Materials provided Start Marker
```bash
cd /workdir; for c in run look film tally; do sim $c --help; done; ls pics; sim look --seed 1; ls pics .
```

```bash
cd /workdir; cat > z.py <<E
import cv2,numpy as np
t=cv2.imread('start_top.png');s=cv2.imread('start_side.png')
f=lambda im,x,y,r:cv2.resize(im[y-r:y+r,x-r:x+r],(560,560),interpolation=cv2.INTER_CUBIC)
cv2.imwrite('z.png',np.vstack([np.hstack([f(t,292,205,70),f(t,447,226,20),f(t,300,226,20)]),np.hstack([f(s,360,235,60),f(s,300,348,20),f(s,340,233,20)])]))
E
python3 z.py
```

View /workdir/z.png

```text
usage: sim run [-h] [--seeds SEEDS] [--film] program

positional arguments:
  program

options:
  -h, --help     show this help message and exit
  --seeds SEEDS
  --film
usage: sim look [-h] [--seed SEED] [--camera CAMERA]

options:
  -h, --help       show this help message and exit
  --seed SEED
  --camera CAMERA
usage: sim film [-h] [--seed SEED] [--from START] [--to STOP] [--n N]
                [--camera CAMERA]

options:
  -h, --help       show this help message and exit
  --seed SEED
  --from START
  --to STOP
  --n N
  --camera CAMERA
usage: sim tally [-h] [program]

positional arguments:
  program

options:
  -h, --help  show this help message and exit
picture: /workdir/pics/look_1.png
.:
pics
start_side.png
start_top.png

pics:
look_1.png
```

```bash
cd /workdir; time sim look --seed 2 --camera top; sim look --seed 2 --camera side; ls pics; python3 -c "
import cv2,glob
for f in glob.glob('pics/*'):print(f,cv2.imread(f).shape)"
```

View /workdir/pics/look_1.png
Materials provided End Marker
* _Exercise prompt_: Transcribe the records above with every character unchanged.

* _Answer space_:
```bash
cd /workdir; for c in run look film tally; do sim $c --help; done; ls pics; sim look --seed 1; ls pics .
```

```bash
cd /workdir; cat > z.py <<E
import cv2,numpy as np
t=cv2.imread('start_top.png');s=cv2.imread('start_side.png')
f=lambda im,x,y,r:cv2.resize(im[y-r:y+r,x-r:x+r],(560,560),interpolation=cv2.INTER_CUBIC)
cv2.imwrite('z.png',np.vstack([np.hstack([f(t,292,205,70),f(t,447,226,20),f(t,300,226,20)]),np.hstack([f(s,360,235,60),f(s,300,348,20),f(s,340,233,20)])]))
E
python3 z.py
```

View /workdir/z.png

```text
usage: sim run [-h] [--seeds SEEDS] [--film] program

positional arguments:
  program

options:
  -h, --help     show this help message and exit
  --seeds SEEDS
  --film
usage: sim look [-h] [--seed SEED] [--camera CAMERA]

options:
  -h, --help       show this help message and exit
  --seed SEED
  --camera CAMERA
usage: sim film [-h] [--seed SEED] [--from START] [--to STOP] [--n N]
                [--camera CAMERA]

options:
  -h, --help       show this help message and exit
  --seed SEED
  --from START
  --to STOP
  --n N
  --camera CAMERA
usage: sim tally [-h] [program]

positional arguments:
  program

options:
  -h, --help  show this help message and exit
picture: /workdir/pics/look_1.png
.:
pics
start_side.png
start_top.png

pics:
look_1.png
```

```bash
cd /workdir; time sim look --seed 2 --camera top; sim look --seed 2 --camera side; ls pics; python3 -c "
import cv2,glob
for f in glob.glob('pics/*'):print(f,cv2.imread(f).shape)"
```

View /workdir/pics/look_1.png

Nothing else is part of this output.